Dear Lucy...

Carrie Bird
Flying High Theatre Company
theSpace @ Niddry St

Dear Lucy...

It can be oft said of the Fringe that there is no shortage of plays set during the Great War, but few enough of them deal with the suffering of those left at home after the war has ended.

Flying High Theatre has opted to begin their play with almost a knowing wink towards this, by opening with the sort of sombre scene that most plays would close upon. Reading from real letters, the audience hears the words of four men writing to the titular Lucy, not all of whom live to see the peacetime.

As this scene ends, so does the war, and the rest of the runtime tells the contining story of the girl as she argues with her family, has fun with friends and weighs up the courtship of another man, with the memory of the one that was lost.

Dear Lucy... is a true labour of love, and a familial creation crafted by the real Lucy's granddaughter, writer-director Carrie Bird, who compiled the piece from family recollection and the many letters that had been stored in a shoebox. This connection is continued with several cast members, as well as the songwriter being Lucy's great grandchildren.

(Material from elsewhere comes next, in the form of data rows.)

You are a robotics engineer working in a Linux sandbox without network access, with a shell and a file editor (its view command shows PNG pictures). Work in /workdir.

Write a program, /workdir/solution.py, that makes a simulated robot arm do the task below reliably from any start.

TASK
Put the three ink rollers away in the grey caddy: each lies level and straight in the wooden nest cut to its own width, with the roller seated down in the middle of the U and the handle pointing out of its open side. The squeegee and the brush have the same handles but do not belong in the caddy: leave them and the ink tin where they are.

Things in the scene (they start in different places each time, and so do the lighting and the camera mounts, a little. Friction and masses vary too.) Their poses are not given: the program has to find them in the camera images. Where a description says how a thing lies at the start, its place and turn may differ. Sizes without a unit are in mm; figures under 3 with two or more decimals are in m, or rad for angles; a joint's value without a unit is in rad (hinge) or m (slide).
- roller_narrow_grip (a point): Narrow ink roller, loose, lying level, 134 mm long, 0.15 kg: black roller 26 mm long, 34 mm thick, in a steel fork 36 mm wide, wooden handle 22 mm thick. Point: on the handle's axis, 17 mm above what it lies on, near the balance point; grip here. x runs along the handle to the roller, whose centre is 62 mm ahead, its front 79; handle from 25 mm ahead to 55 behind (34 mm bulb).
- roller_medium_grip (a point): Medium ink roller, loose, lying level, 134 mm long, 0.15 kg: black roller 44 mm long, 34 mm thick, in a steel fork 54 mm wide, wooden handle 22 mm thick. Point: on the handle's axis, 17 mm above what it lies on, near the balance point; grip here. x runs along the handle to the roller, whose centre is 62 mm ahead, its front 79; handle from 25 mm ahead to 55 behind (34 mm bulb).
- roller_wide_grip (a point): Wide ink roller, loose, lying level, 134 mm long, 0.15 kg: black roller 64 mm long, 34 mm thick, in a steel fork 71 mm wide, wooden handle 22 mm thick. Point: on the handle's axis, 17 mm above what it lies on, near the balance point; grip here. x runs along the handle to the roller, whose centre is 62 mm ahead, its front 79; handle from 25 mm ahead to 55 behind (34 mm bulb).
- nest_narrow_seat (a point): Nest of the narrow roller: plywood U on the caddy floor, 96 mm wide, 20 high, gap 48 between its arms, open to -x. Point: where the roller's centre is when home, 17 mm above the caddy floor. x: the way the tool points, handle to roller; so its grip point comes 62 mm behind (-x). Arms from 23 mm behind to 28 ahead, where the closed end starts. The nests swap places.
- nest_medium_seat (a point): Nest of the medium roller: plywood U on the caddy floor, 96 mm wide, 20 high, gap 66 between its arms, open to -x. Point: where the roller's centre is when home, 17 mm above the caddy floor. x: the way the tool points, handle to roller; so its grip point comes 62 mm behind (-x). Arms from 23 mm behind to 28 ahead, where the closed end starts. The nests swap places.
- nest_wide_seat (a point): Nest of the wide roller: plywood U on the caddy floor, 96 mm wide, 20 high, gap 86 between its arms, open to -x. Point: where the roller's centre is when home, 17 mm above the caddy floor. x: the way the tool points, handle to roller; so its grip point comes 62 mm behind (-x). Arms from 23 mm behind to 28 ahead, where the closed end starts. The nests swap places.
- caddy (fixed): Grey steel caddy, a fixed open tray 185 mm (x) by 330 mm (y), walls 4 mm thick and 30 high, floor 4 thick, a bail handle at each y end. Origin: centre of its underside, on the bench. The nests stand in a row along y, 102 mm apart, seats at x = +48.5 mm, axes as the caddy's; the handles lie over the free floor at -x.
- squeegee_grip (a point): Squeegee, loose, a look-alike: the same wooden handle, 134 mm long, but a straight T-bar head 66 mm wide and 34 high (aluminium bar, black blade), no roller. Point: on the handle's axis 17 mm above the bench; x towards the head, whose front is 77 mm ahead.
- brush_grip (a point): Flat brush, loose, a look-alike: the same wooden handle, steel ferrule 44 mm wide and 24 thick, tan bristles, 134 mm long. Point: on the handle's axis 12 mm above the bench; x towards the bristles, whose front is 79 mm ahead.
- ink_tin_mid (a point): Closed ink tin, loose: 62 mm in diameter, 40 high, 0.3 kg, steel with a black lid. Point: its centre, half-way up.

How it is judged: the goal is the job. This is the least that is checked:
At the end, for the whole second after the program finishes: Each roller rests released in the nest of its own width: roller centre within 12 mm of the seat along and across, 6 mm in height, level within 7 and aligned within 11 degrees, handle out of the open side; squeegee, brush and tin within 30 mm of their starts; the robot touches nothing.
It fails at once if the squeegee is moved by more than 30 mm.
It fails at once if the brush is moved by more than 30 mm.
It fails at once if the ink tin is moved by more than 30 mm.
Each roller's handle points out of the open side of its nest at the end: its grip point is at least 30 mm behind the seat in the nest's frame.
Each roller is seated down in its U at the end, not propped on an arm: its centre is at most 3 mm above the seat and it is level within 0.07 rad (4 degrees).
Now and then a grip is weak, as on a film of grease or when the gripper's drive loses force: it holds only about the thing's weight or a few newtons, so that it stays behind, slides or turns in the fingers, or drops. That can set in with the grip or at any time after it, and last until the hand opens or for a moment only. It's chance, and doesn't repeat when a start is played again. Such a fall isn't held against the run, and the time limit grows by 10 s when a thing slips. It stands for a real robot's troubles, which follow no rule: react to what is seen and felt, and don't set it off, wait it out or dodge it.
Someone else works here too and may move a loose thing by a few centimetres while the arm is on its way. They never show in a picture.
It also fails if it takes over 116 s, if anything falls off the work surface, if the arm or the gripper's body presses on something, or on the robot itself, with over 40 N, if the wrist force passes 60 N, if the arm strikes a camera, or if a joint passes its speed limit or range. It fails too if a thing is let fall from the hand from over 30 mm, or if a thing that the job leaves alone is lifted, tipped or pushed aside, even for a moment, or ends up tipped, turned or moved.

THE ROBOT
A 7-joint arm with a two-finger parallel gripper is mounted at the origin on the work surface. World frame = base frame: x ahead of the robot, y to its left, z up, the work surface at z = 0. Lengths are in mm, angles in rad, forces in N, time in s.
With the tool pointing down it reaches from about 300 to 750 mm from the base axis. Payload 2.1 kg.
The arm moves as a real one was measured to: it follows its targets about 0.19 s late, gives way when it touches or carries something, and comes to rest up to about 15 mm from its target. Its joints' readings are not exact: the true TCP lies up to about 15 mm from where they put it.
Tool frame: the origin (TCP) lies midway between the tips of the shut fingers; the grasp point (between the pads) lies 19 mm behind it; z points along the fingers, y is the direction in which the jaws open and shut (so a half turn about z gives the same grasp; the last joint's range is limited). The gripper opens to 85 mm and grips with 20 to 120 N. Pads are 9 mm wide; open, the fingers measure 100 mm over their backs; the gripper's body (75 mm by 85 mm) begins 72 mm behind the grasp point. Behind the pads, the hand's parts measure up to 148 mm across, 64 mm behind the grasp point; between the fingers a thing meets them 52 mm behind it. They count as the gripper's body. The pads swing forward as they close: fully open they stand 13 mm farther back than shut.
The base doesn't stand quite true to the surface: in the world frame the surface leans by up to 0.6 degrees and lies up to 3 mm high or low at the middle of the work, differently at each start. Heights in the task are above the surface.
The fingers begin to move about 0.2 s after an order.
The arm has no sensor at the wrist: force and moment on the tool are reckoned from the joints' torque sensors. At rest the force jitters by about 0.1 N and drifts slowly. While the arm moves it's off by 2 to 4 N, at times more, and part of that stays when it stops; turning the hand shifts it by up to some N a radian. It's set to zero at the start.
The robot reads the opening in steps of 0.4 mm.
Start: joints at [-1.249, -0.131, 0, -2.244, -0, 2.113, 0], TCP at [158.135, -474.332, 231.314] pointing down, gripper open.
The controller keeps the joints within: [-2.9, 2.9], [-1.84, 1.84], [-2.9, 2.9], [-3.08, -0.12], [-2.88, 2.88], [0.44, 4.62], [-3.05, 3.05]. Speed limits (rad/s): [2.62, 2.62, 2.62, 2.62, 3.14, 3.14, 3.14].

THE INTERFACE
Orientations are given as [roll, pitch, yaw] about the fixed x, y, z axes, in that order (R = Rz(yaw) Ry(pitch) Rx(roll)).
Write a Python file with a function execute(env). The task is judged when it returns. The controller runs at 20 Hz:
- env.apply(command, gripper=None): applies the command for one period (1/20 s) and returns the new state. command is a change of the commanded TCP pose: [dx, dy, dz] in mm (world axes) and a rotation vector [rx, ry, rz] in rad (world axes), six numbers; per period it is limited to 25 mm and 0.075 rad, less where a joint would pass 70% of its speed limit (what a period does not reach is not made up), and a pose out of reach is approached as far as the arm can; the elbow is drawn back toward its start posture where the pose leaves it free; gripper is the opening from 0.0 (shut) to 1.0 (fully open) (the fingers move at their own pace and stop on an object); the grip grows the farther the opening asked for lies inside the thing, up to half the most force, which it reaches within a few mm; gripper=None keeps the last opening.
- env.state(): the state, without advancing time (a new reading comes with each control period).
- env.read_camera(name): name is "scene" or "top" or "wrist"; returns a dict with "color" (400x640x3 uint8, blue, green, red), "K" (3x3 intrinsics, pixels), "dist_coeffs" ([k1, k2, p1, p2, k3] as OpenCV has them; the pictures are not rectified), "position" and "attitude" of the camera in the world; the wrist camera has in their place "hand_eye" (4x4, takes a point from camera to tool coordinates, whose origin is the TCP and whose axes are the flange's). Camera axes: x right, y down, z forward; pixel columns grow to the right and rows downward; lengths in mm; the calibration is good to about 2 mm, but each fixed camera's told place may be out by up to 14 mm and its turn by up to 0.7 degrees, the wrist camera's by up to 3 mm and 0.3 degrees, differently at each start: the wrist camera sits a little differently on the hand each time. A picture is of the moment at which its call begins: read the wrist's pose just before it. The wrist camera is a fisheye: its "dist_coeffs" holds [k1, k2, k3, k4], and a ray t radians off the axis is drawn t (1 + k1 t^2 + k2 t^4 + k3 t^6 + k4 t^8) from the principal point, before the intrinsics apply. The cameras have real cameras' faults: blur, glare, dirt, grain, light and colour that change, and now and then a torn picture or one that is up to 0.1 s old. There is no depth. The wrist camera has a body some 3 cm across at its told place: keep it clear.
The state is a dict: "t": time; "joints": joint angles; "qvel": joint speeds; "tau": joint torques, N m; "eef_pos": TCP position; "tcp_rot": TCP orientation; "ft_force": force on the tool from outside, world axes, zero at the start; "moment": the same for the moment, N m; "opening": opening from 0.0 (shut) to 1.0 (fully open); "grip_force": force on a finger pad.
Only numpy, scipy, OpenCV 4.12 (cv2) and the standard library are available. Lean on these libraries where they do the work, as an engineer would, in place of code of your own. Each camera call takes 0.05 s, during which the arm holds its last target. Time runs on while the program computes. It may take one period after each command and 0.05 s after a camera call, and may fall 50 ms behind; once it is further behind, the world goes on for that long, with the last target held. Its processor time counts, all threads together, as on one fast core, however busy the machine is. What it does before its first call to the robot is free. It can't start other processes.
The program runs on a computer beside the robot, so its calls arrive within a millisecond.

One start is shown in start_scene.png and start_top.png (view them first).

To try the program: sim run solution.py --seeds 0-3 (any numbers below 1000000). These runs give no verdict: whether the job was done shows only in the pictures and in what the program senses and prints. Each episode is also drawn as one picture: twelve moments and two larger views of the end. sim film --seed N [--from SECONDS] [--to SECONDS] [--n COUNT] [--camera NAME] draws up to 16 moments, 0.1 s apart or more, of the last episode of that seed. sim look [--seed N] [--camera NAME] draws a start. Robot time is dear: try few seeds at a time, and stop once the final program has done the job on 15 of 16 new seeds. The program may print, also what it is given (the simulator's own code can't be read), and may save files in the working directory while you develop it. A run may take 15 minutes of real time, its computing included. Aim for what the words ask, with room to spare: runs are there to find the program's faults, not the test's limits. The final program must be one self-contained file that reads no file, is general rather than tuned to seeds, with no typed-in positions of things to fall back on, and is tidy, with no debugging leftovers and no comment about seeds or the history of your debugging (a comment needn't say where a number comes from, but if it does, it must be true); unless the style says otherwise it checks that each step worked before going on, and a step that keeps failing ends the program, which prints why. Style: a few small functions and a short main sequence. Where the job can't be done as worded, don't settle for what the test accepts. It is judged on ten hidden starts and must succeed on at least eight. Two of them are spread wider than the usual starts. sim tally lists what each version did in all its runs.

It's still somewhat of a work in progress, as the creators freely admit, as they wish to grow this tale in the telling, and while this means that there is a roughness to the play and the snippets of song and recorded recollections of family, talking about Lucy in her later years, don't knit together as well as they might, the piece nevertheless is a charming and kind tribute to the forgotten sorrows of the War and the quiet scars that often healed in silence.